1. This Directive shall apply to veterinary medicinal products, including pre-mixes for medicated feedingstuffs, intended to be placed on the market in Member States and prepared industrially or by a method involving an industrial process.

2. In cases of doubt, where, taking into account all its characteristics, a product may fall within the definition of a ‘ veterinary medicinal product ’ and within the definition of a product covered by other Community legislation, the provisions of this Directive shall apply.

3. Notwithstanding paragraph 1, this Directive shall also apply to active substances used as starting materials to the extent set out in Articles 50, 50a, 51 and 80 and additionally to certain substances that may be used as veterinary medicinal products that have anabolic, anti-infectious, anti-parasitic, anti-inflammatory, hormonal or psychotropic properties to the extent set out in Article 68.

Article 3 U.K.

1. This Directive shall not apply to:

(a) medicated feedingstuffs as defined in Council Directive 90/167/EEC of 26 March 1990 laying down the conditions governing the preparation, placing on the market and use of medicated feedingstuffs in the Community (1) ;

(b) inactivated immunological veterinary medicinal products which are manufactured from pathogens and antigens obtained from an animal or animals from a holding and used for the treatment of that animal or the animals of that holding in the same locality;

(c) veterinary medicinal products based on radio-active isotopes;

(d) any additives covered by Council Directive 70/524/EEC of 23 November 1970 concerning additives in feedingstuffs (2) where they are incorporated in animal feedingstuffs and supplementary animal feedingstuffs in accordance with that Directive; and

(e) without prejudice to Article 95, medicinal products for veterinary use intended for research and development trials.

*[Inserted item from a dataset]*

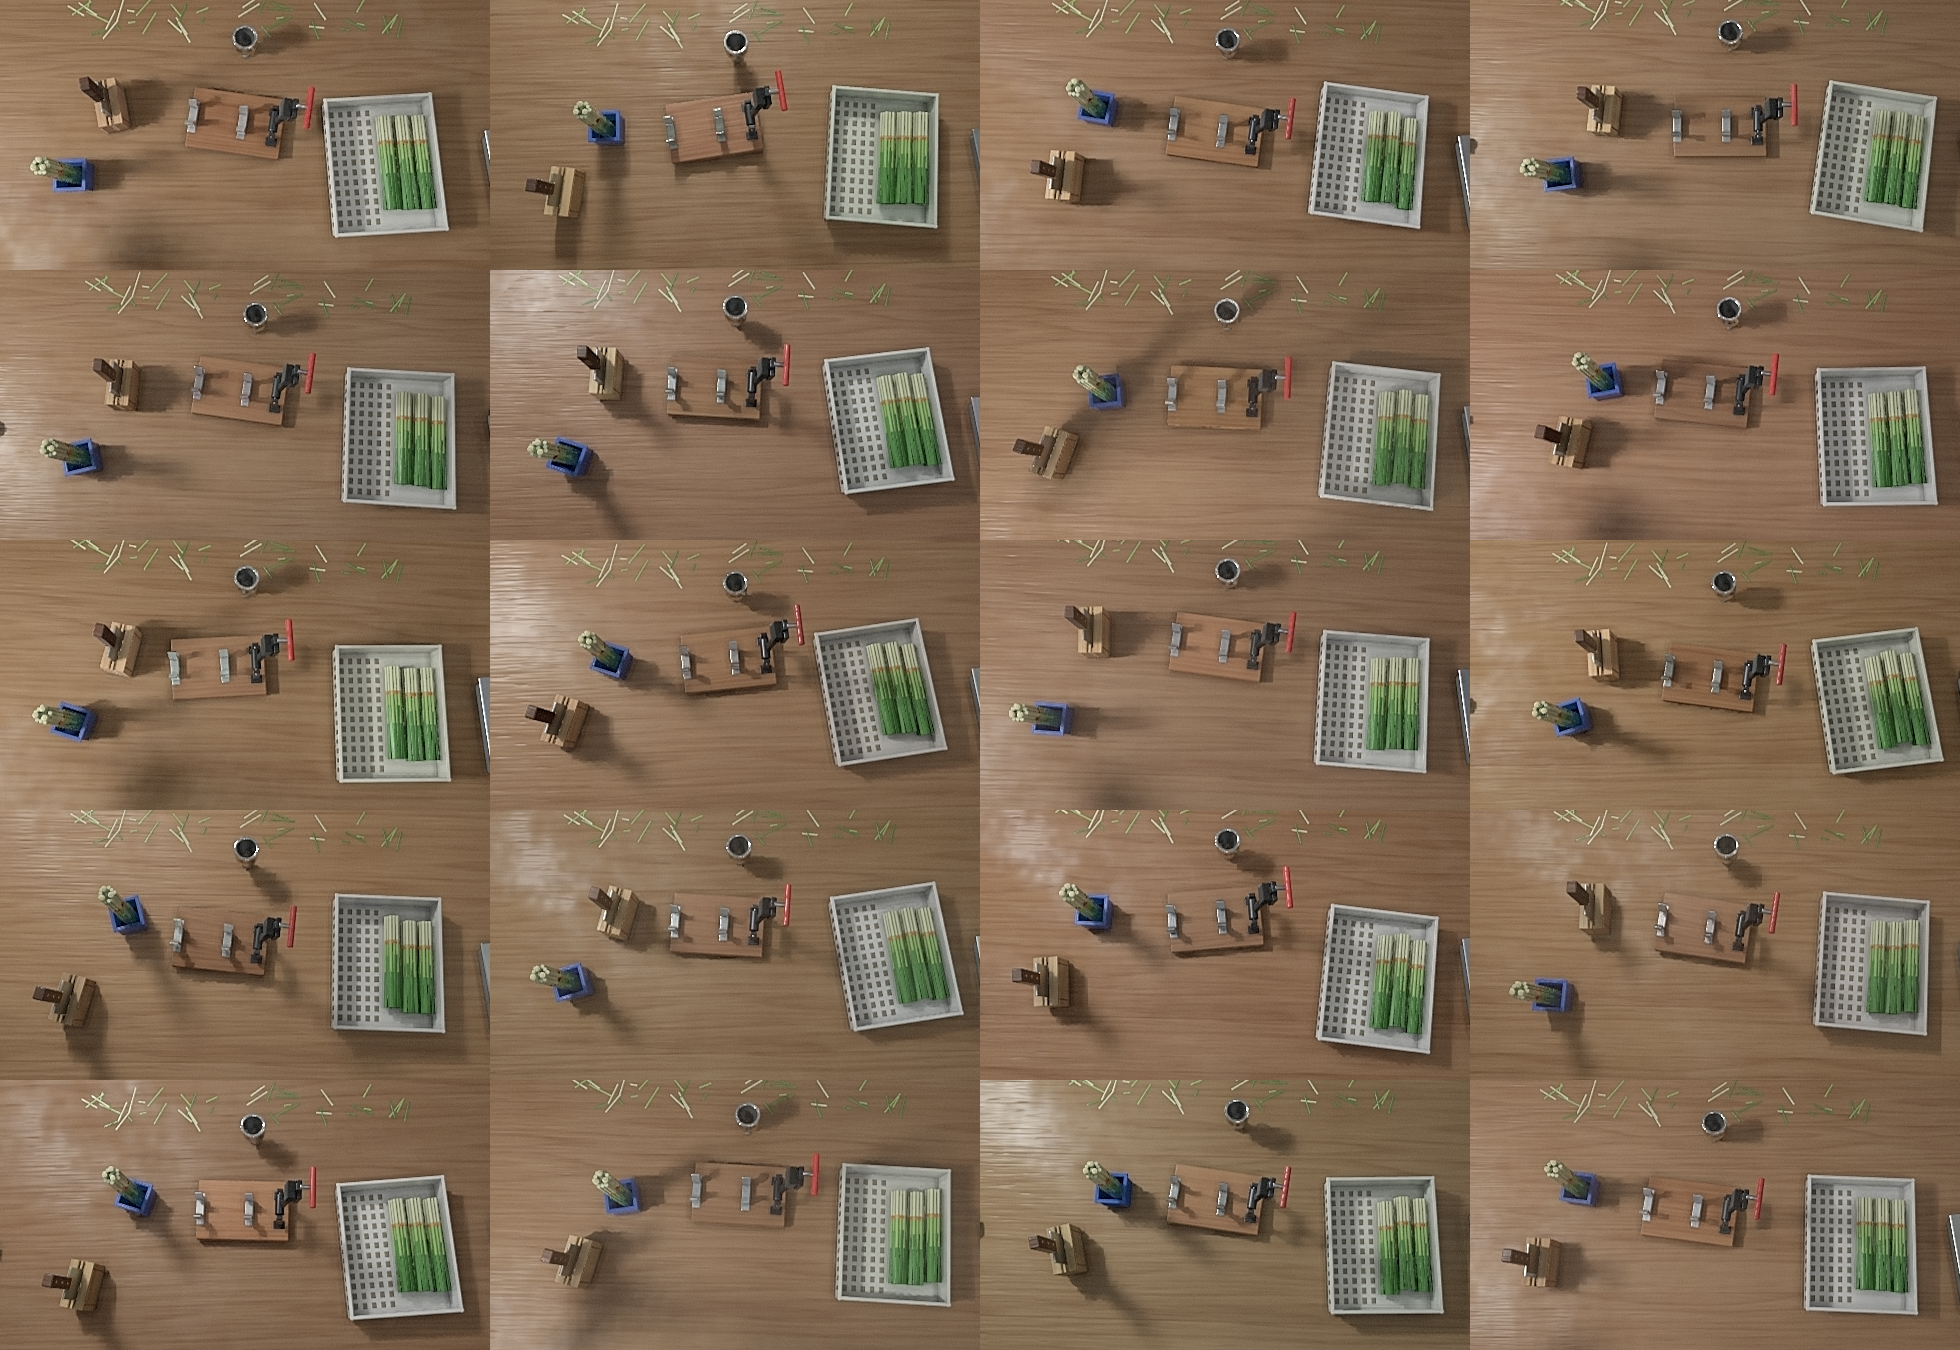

However, medicated feedingstuffs referred to in subparagraph (a) may be prepared only from pre-mixes that have been authorised under this Directive.

2. Except for the provisions on the possession, prescription, dispensing and administration of veterinary medicinal products, this Directive shall not apply to:

(a) any medicinal product prepared in a pharmacy in accordance with a veterinary prescription for an individual animal or a small group of animals, commonly known as the magistral formula; and

(b) any medicinal product prepared in a pharmacy in accordance with the prescriptions of a pharmacopoeia and intended to be supplied directly to the end-user, commonly known as the officinal formula.]

Article 4U.K.

1.Member States may provide that this Directive shall not apply to non-inactivated immunological veterinary medicinal products which are manufactured from pathogens and antigens obtained from an animal or animals from a holding and used for the treatment of that animal or the animals of that holding in the same locality.

[F12. In the case of veterinary medicinal products intended solely for aquarium fish, cage birds, homing pigeons, terrarium animals, small rodents, and ferrets and rabbits kept exclusively as pets, Member States may permit exemptions, in their territory, from the provisions in Articles 5 to 8, provided that such products do not contain substances the use of which requires veterinary control and that all possible measures are taken to prevent unauthorised use of the products for other animals.]